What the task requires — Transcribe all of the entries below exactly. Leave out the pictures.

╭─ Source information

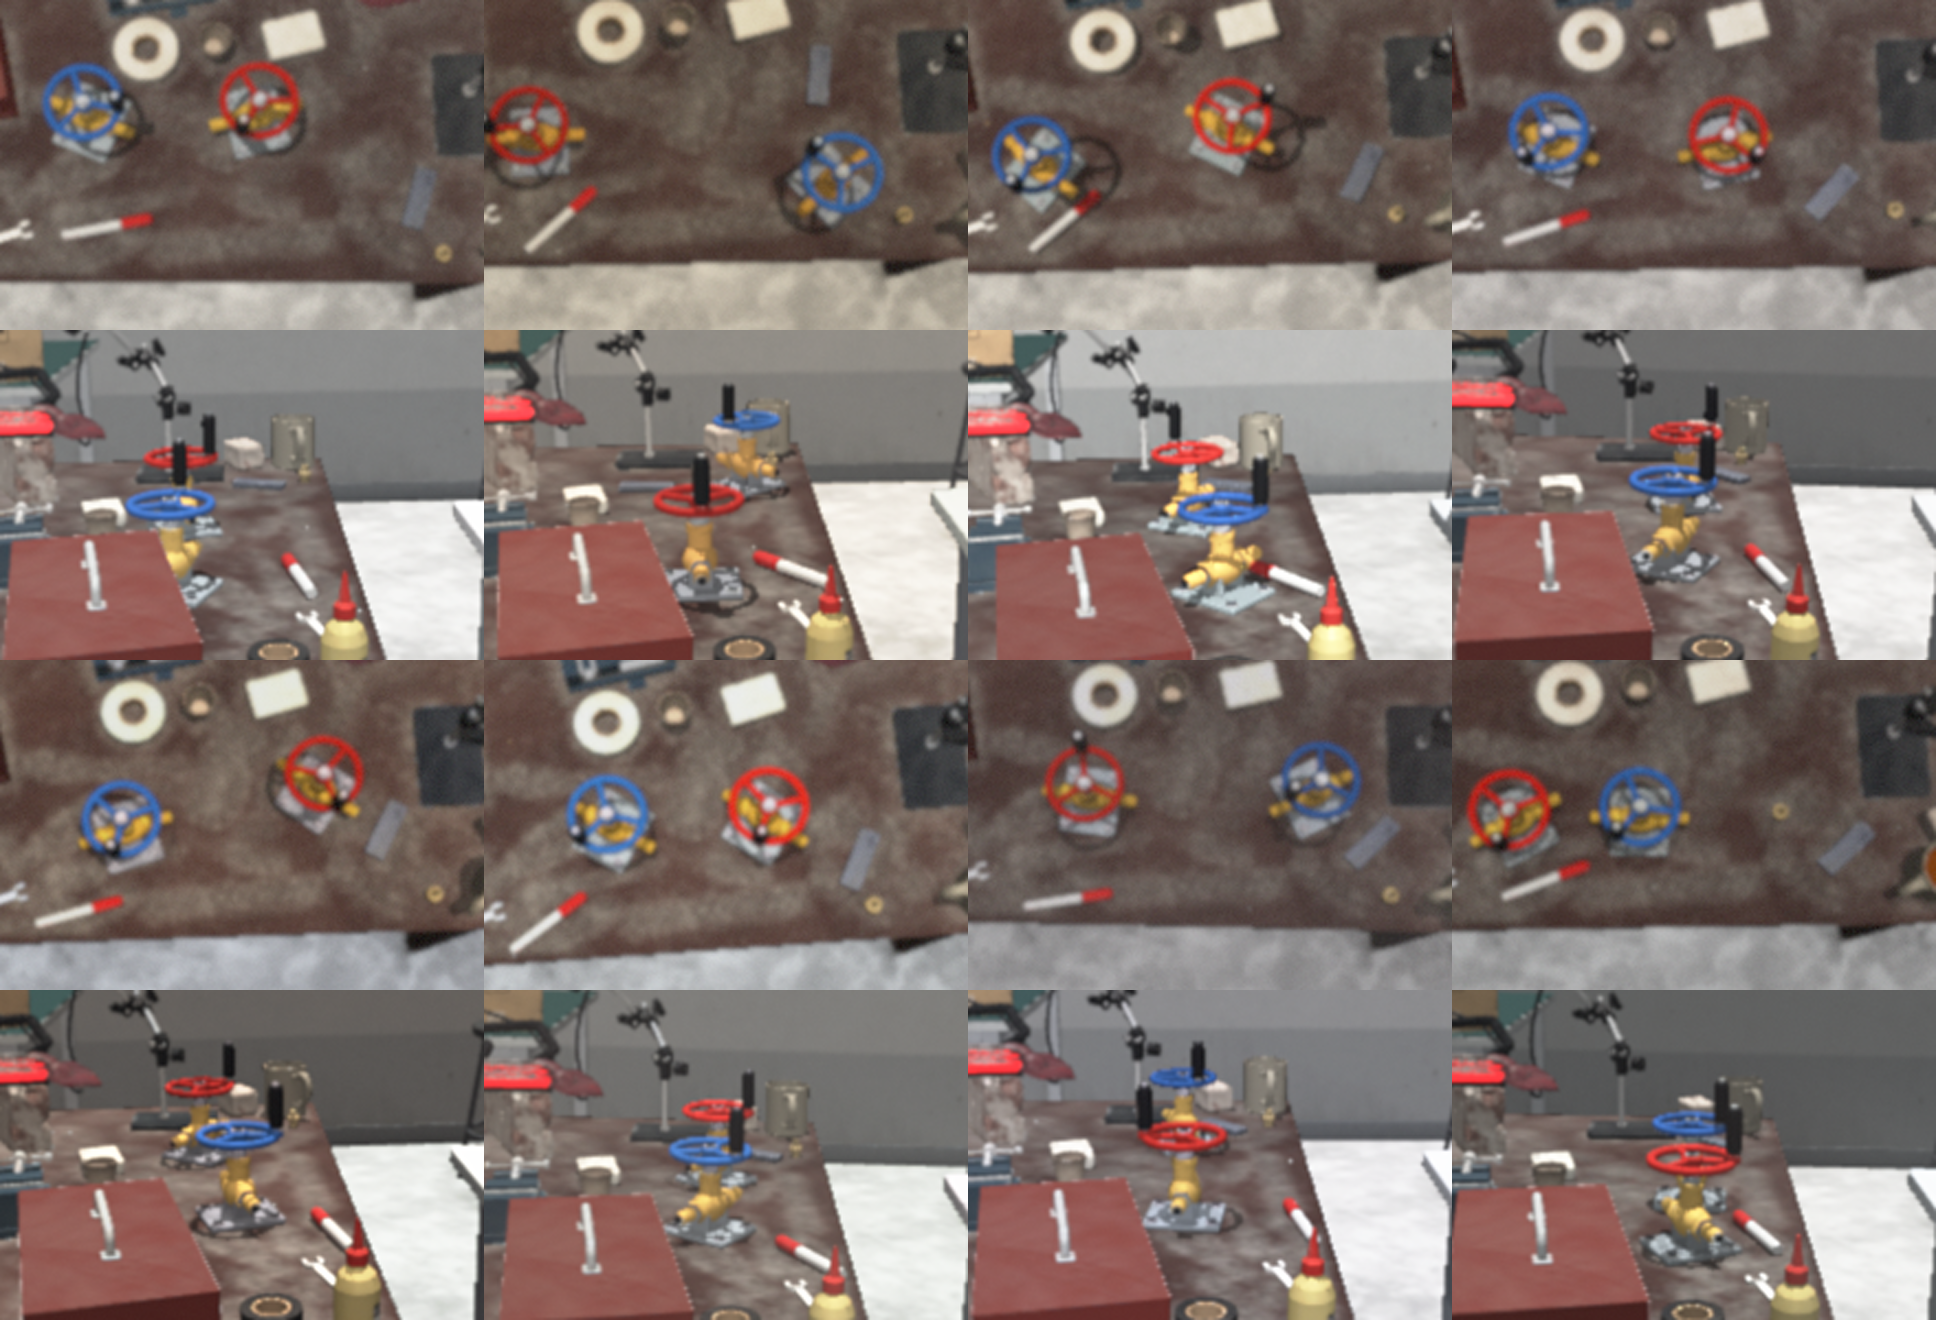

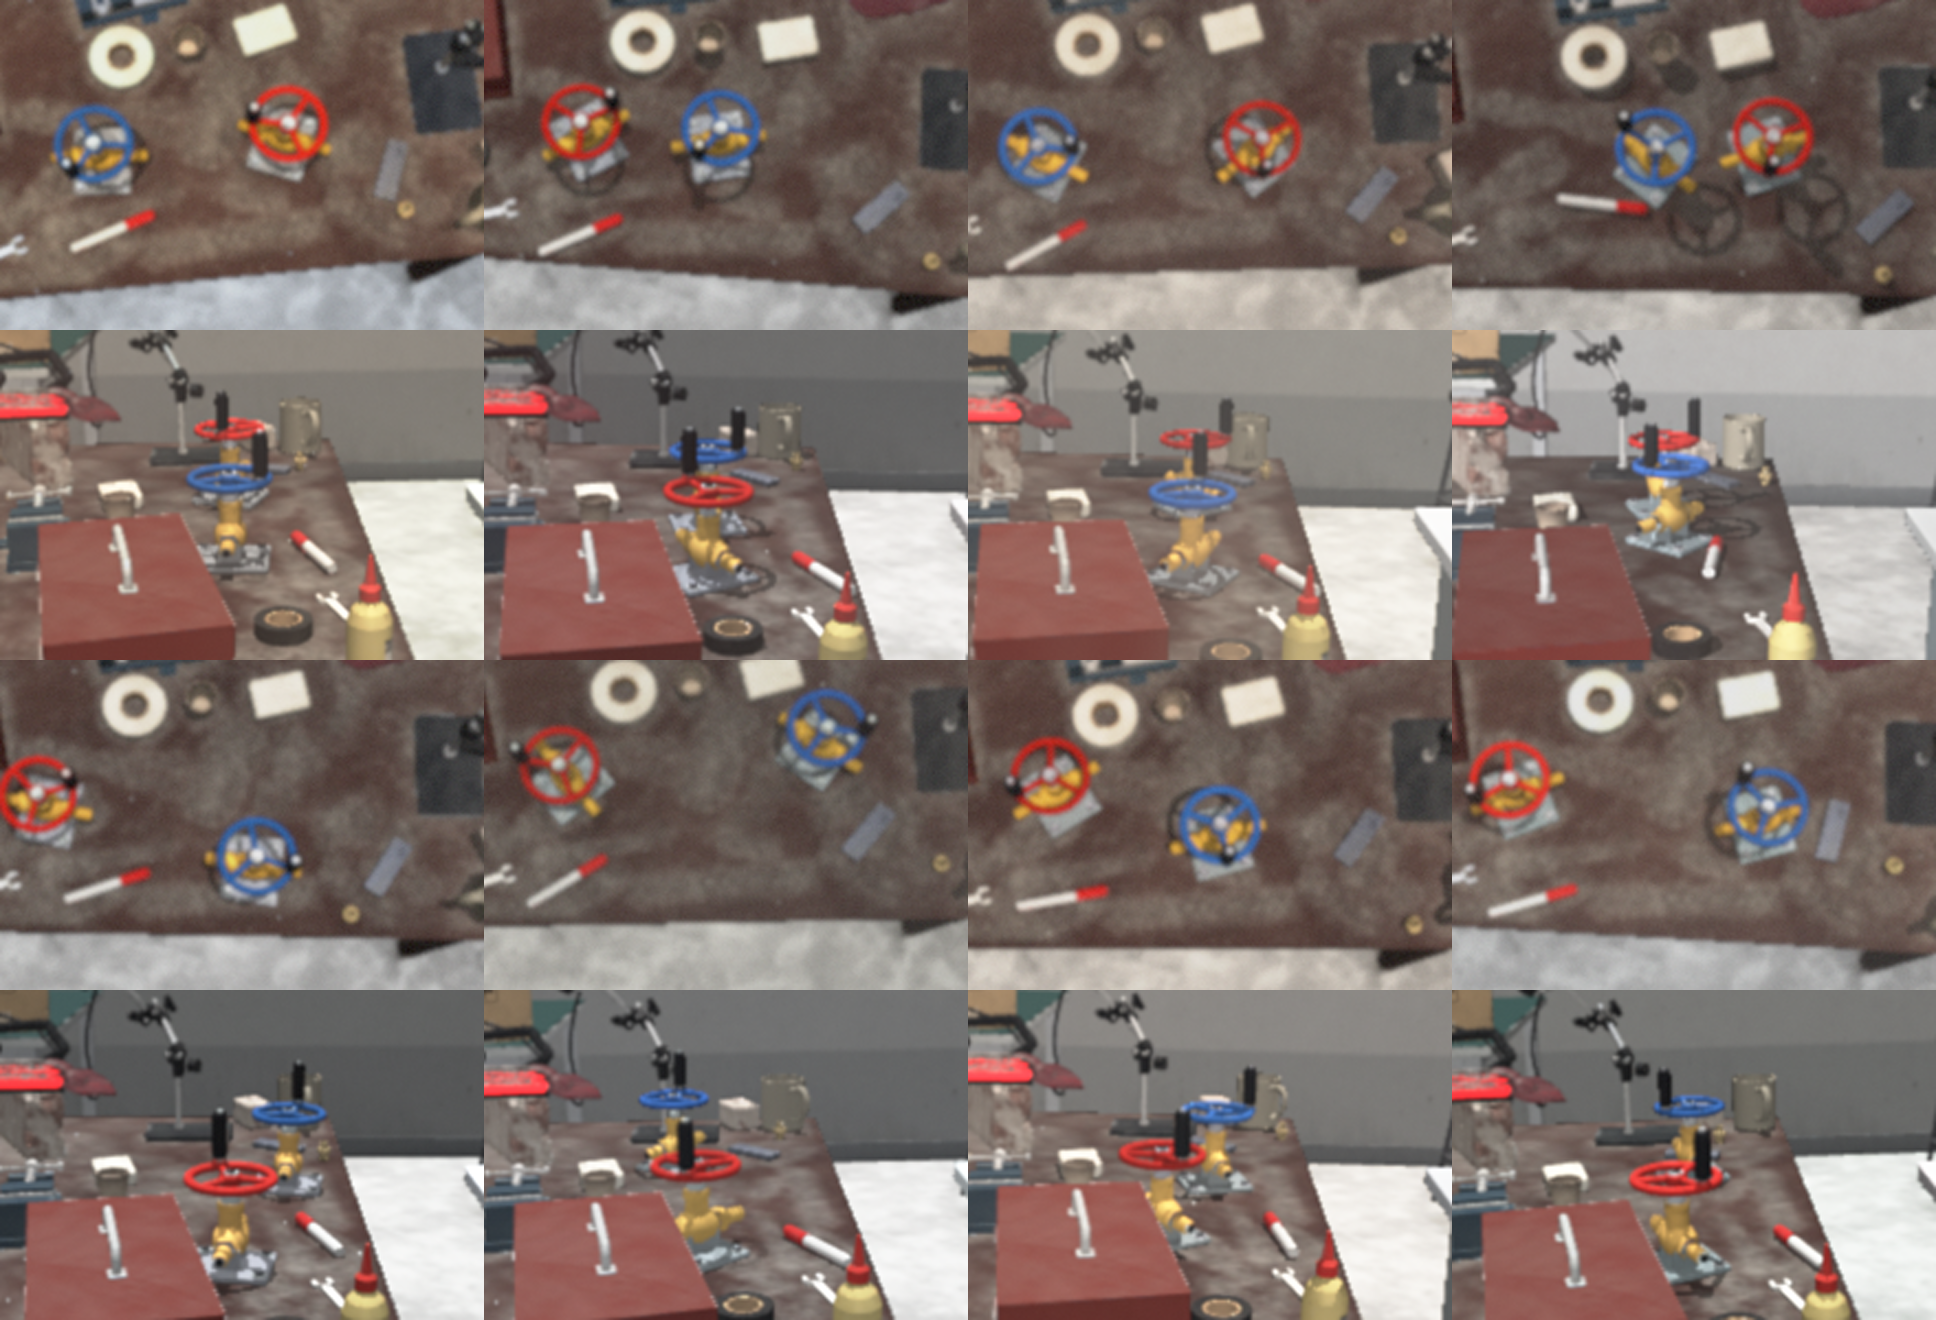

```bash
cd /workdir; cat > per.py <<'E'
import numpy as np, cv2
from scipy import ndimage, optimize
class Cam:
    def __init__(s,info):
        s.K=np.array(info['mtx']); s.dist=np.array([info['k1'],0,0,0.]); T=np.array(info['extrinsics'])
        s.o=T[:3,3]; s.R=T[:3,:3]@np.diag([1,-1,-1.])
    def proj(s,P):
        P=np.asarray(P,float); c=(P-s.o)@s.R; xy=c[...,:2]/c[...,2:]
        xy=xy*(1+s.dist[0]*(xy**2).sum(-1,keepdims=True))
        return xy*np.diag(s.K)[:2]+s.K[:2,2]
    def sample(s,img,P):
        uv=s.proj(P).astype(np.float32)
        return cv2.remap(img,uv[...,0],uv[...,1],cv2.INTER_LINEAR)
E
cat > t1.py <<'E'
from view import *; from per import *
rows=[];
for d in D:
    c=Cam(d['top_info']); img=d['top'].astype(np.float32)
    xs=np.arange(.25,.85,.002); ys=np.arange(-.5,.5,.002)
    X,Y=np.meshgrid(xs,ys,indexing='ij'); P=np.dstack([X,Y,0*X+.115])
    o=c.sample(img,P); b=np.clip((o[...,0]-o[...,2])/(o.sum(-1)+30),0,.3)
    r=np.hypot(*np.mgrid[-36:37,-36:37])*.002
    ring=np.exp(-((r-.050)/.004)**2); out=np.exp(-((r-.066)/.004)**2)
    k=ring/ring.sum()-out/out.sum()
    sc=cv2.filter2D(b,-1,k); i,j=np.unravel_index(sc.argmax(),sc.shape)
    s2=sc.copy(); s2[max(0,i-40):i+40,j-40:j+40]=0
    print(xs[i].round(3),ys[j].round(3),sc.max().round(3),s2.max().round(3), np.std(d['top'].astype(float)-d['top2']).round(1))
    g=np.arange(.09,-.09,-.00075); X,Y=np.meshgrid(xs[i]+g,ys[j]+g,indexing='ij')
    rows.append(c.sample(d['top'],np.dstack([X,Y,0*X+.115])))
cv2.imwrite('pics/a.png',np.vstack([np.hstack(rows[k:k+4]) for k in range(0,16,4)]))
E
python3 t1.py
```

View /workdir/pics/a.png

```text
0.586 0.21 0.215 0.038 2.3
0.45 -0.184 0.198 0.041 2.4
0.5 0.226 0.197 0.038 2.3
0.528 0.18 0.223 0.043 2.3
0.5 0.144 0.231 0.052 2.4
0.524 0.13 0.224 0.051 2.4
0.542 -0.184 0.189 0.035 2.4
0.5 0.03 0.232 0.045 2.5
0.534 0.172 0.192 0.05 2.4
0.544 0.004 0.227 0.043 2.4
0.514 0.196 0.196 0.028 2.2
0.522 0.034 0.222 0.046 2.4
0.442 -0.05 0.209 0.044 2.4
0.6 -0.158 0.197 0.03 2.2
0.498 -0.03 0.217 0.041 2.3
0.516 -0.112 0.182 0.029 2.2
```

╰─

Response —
```bash
cd /workdir; cat > per.py <<'E'
import numpy as np, cv2
from scipy import ndimage, optimize
class Cam:
    def __init__(s,info):
        s.K=np.array(info['mtx']); s.dist=np.array([info['k1'],0,0,0.]); T=np.array(info['extrinsics'])
        s.o=T[:3,3]; s.R=T[:3,:3]@np.diag([1,-1,-1.])
    def proj(s,P):
        P=np.asarray(P,float); c=(P-s.o)@s.R; xy=c[...,:2]/c[...,2:]
        xy=xy*(1+s.dist[0]*(xy**2).sum(-1,keepdims=True))
        return xy*np.diag(s.K)[:2]+s.K[:2,2]
    def sample(s,img,P):
        uv=s.proj(P).astype(np.float32)
        return cv2.remap(img,uv[...,0],uv[...,1],cv2.INTER_LINEAR)
E
cat > t1.py <<'E'
from view import *; from per import *
rows=[];
for d in D:
    c=Cam(d['top_info']); img=d['top'].astype(np.float32)
    xs=np.arange(.25,.85,.002); ys=np.arange(-.5,.5,.002)
    X,Y=np.meshgrid(xs,ys,indexing='ij'); P=np.dstack([X,Y,0*X+.115])
    o=c.sample(img,P); b=np.clip((o[...,0]-o[...,2])/(o.sum(-1)+30),0,.3)
    r=np.hypot(*np.mgrid[-36:37,-36:37])*.002
    ring=np.exp(-((r-.050)/.004)**2); out=np.exp(-((r-.066)/.004)**2)
    k=ring/ring.sum()-out/out.sum()
    sc=cv2.filter2D(b,-1,k); i,j=np.unravel_index(sc.argmax(),sc.shape)
    s2=sc.copy(); s2[max(0,i-40):i+40,j-40:j+40]=0
    print(xs[i].round(3),ys[j].round(3),sc.max().round(3),s2.max().round(3), np.std(d['top'].astype(float)-d['top2']).round(1))
    g=np.arange(.09,-.09,-.00075); X,Y=np.meshgrid(xs[i]+g,ys[j]+g,indexing='ij')
    rows.append(c.sample(d['top'],np.dstack([X,Y,0*X+.115])))
cv2.imwrite('pics/a.png',np.vstack([np.hstack(rows[k:k+4]) for k in range(0,16,4)]))
E
python3 t1.py
```

View /workdir/pics/a.png

```text
0.586 0.21 0.215 0.038 2.3
0.45 -0.184 0.198 0.041 2.4
0.5 0.226 0.197 0.038 2.3
0.528 0.18 0.223 0.043 2.3
0.5 0.144 0.231 0.052 2.4
0.524 0.13 0.224 0.051 2.4
0.542 -0.184 0.189 0.035 2.4
0.5 0.03 0.232 0.045 2.5
0.534 0.172 0.192 0.05 2.4
0.544 0.004 0.227 0.043 2.4
0.514 0.196 0.196 0.028 2.2
0.522 0.034 0.222 0.046 2.4
0.442 -0.05 0.209 0.044 2.4
0.6 -0.158 0.197 0.03 2.2
0.498 -0.03 0.217 0.041 2.3
0.516 -0.112 0.182 0.029 2.2
```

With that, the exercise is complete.